По обыденности, по нашей незамечаемости нет, пожалуй у воздуха никого на земле ближе, чем трава. Мы привыкли, что мир - зеленый. Ходим, мнем, затаптываем в грязь, сдираем гусеницами и колесами, срезаем лопатами, соскабливаем ножами бульдозеров, наглухо захлопываем бетонными плитами, заливаем горячим асфальтом, заваливаем железным, цементным, пластмассовым, кирпичным, бумажным, тряпичным хламом. Льем на траву бензин, мазут, керосин, кислоты и щелочи. Высыпать машину заводского шлака и накрыть и отгородить от солнца траву? Подумаешь! Сколько там травы? Десять квадратных метров. Не человека же засыпаем, траву. Вырастет в другом месте.
Однажды, когда кончилась зима и антифриз в машине был уже не нужен, я открыл краник и вся жидкость из радиатора вылилась на землю, там, где стояла машина - на лужайке под окнами нашего деревенского дома. Антифриз растекся продолговатой лужей, потом его смыло дождями, но на земле, оказывается, получился сильный ожог. Среди плотной мелкой травки, растущей на лужайке, образовалось зловещее черное пятно. Три года земля не могла залечить место ожога, и только потом уж плешина снова затянулась травой.

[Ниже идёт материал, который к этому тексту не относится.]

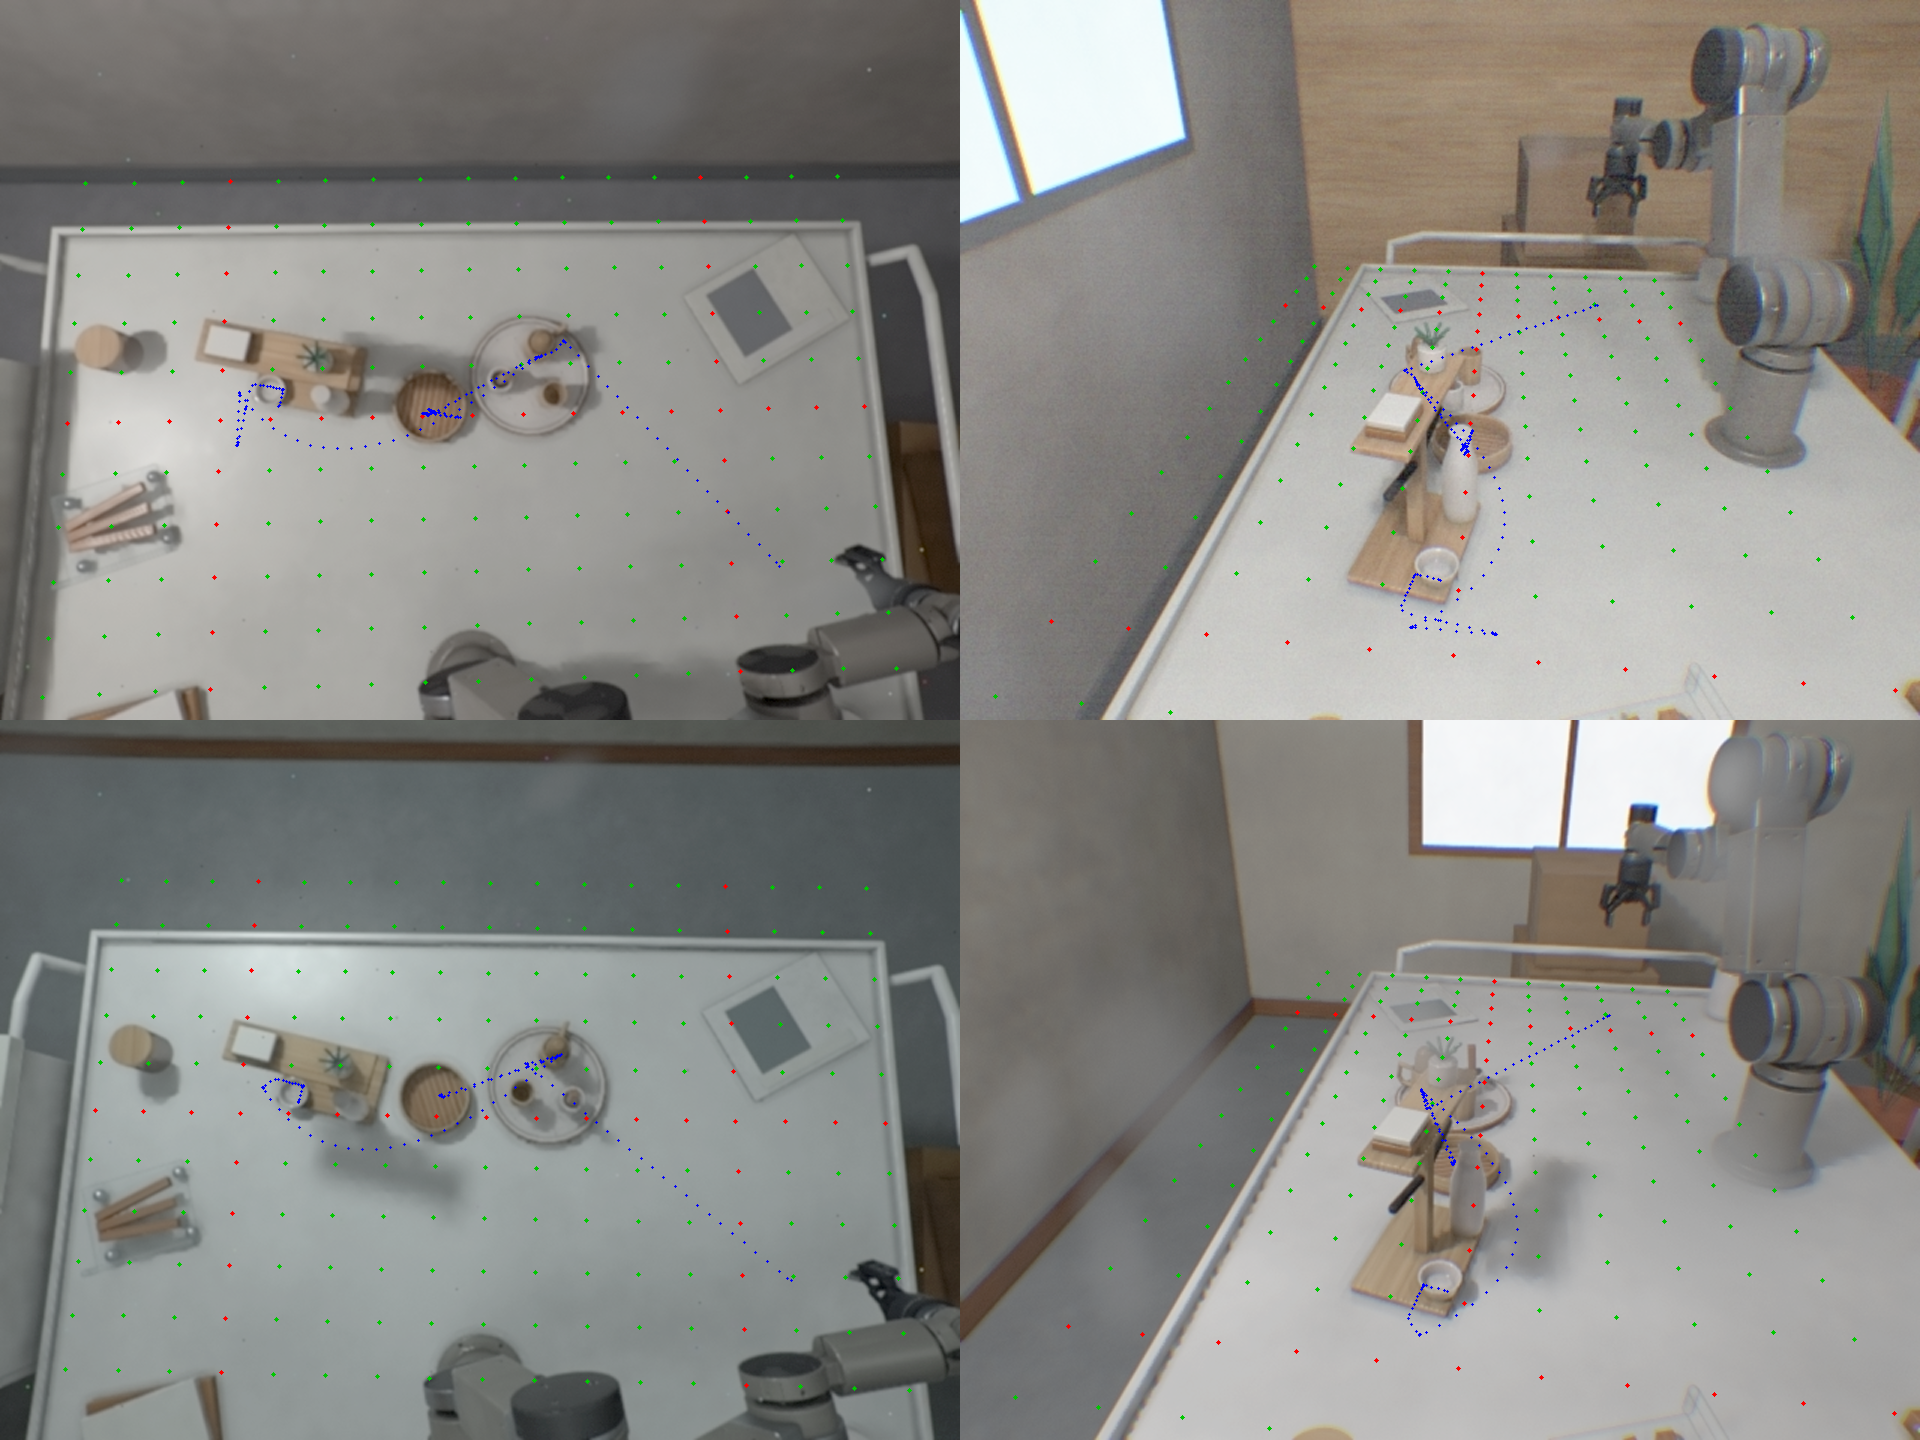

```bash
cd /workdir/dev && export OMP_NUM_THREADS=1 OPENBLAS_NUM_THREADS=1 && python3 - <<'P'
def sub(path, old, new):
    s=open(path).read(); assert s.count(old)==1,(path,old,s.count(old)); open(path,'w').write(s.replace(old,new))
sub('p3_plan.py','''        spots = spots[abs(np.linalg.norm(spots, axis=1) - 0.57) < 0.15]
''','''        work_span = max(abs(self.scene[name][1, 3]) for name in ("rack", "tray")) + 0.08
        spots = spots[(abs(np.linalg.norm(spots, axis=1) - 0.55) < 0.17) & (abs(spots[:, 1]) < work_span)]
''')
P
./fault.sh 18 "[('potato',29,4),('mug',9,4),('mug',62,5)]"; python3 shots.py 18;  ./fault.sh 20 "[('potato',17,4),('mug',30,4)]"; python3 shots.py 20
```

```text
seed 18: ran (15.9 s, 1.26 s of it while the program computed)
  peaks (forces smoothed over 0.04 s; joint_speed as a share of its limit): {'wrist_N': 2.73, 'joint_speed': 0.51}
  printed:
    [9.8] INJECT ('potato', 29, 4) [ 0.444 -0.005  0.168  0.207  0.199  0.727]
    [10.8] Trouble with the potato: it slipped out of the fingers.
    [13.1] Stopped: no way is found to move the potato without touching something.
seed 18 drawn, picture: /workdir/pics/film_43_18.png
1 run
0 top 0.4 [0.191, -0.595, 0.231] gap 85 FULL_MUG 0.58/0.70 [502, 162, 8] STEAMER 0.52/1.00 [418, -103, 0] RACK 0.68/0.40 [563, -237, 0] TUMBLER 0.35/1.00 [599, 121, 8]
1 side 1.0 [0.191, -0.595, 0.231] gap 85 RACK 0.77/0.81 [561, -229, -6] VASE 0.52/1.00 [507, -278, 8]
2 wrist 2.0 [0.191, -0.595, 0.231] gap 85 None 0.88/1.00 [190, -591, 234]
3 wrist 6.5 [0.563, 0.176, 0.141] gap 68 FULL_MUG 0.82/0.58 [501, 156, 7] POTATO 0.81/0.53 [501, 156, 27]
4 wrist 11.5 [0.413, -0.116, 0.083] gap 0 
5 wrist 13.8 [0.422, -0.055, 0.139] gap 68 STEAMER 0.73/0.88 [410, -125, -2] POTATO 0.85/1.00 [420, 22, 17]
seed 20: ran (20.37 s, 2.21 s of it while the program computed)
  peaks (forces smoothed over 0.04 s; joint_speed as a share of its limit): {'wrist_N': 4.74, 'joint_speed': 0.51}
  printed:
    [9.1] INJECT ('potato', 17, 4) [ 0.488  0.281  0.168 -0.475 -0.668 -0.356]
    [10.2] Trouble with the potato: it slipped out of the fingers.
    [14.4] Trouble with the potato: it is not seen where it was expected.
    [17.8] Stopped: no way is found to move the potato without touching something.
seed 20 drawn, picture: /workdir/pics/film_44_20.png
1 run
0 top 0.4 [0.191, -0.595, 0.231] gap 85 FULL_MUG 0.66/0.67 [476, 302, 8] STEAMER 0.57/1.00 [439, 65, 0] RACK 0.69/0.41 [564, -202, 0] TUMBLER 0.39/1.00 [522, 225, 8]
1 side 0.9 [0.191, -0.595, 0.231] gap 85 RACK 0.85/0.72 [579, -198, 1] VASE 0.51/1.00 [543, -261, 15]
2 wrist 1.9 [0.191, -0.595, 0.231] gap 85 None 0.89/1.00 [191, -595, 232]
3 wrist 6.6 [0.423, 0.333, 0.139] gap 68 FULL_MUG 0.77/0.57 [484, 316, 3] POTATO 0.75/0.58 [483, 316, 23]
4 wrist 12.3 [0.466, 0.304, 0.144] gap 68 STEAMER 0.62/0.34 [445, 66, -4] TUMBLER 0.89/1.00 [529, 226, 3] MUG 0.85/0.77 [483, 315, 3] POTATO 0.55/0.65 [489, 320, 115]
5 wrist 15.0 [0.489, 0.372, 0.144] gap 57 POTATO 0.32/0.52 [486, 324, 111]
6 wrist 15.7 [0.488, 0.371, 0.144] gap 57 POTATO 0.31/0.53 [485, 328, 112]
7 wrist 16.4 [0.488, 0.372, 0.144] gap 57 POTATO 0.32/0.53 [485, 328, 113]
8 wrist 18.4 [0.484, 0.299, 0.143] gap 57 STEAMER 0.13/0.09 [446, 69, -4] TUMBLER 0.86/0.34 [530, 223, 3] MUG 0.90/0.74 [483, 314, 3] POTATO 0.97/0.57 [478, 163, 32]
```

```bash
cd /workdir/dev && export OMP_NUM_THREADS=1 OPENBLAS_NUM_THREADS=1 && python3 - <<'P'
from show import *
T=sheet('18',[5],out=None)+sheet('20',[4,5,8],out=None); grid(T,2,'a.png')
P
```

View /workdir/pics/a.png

Под окном, конечно, заметно. Я жалел, что поступил неосторожно, испортил лужайку. Но ведь это под собственным окном! Каждый день ходишь мимо, видишь и вспоминаешь. Если же где-нибудь подальше от глаз, в овраге, на лесной опушке, в придорожной канаве, да, господи, мало ли на земле травы? Жалко ли ее? Ну, высыпали шлак (железные обрезки, щебень, бой-стекло, бетонное крошево), ну, придавили несколько миллионов травинок. Неужели такому высшему, по сравнению с травами, существу, как человек, думать и заботиться о таком ничтожестве, как травинка. Трава? Трава она и есть трава. Ее много. Она везде. В лесу, в поле, в степи, на горах, даже в пустыне… Разве что вот в пустыне ее поменьше. Начинаешь замечать, что, оказывается, может быть так: земля есть, а травы нет. Страшное, жуткое, безнадежное зрелище! Представляю себе человека в безграничной, бестравной пустыне, какой может оказаться после какой-нибудь космической или не космической катастрофы наша земля, обнаружившего на обугленной поверхности планеты единственный зеленый росточек, пробивающийся из мрака к солнцу.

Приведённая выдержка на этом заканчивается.